The longevity of PepysDiary.com, combined with its cyclical reading schedule, means that readers sometimes encounter past versions of their own selves. In 2013, one reader wrote of the comments, “They are just as much a diary of a time past as Sam’s is.” Because the annotations from previous reading cycles are preserved with each new round, new readers wishing to leave a comment are likewise confronted with previous cycles’ questions, answers, and musings, which must be scrolled through to reach the comment box. 

At least for some readers, the copiousness of 10- and 20-year old reader thoughts about Pepys is an enormous asset to the site. “The history captured in the annotations, especially those from 2003,” a new reader named 3Lamps wrote in March 2023, soon after the start of the third reading, “is as historically fascinating as the diary itself.”
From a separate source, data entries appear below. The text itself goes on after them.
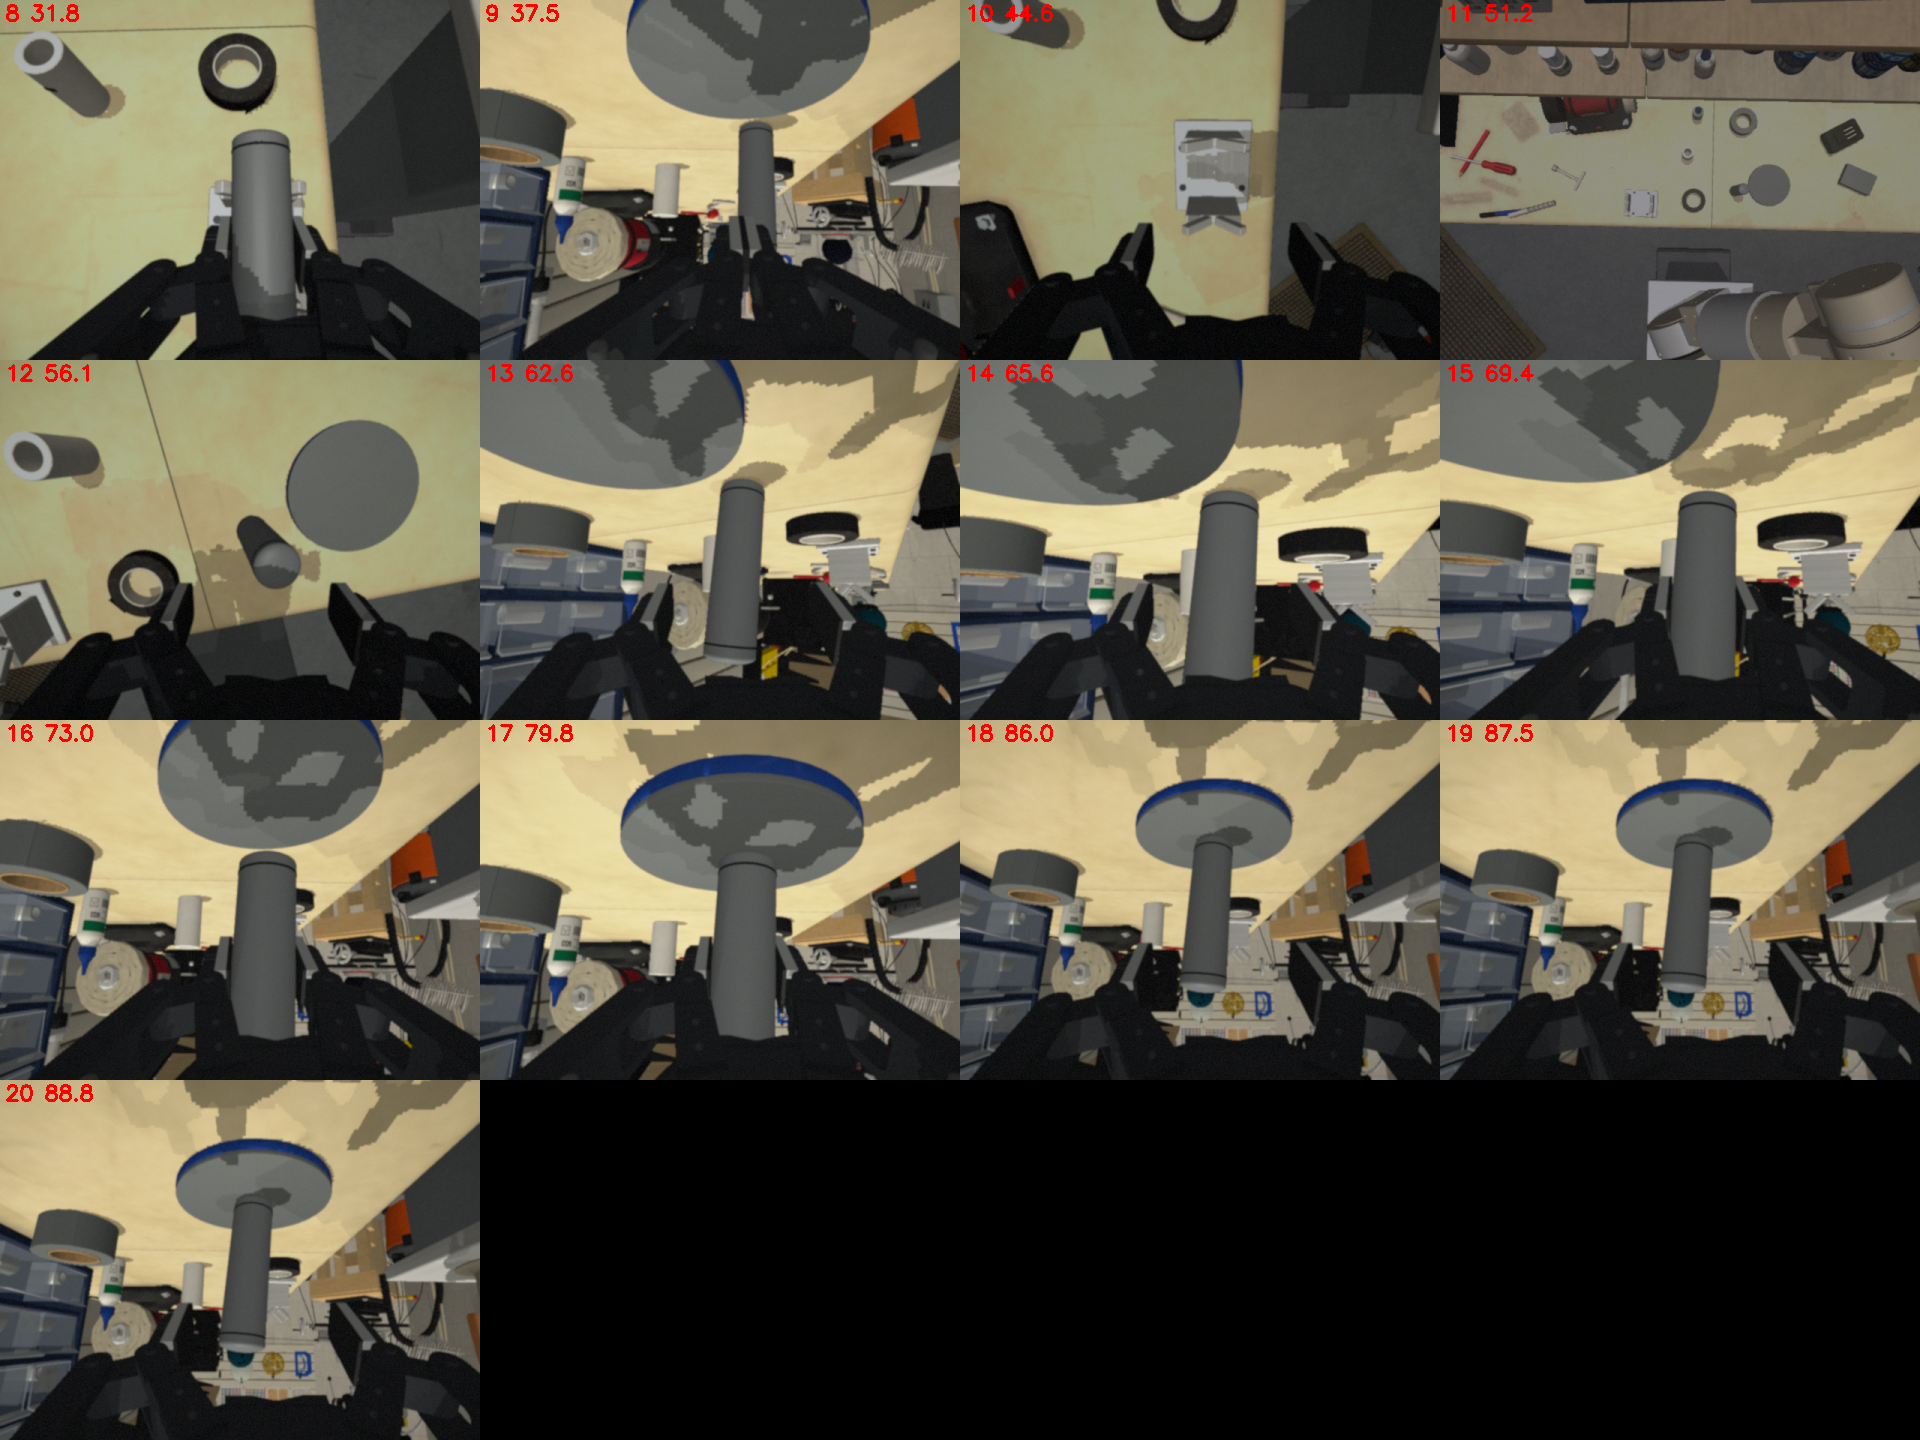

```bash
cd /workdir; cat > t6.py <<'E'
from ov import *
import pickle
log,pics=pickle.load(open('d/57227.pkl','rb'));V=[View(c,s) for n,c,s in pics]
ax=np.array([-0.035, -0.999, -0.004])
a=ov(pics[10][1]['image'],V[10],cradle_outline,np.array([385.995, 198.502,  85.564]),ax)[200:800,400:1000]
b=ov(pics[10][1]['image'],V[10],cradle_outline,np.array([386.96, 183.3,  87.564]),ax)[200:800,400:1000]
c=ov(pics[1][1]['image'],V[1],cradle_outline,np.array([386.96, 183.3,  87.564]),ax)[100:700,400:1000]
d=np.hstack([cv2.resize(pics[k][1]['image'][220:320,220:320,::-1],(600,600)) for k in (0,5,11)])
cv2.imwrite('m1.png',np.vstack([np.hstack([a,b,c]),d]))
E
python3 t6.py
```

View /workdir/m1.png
The poet Dave Bonta, who has been using Pepys’ diary entries as material for erasure poems for more than a decade, has similarly expressed the sense that the collective project of reading and responding to Pepys’ diary online has produced something historically valuable. “Reading (or at least skimming) the copious and informative annotations left by readers ten years ago,” he wrote in an essay for the poetry blog Via Negativa, “gives me a sense of inhabiting three historical periods at once. The diary is no longer just about them, those far-away Englishmen and women of the 17th century; it’s also about us.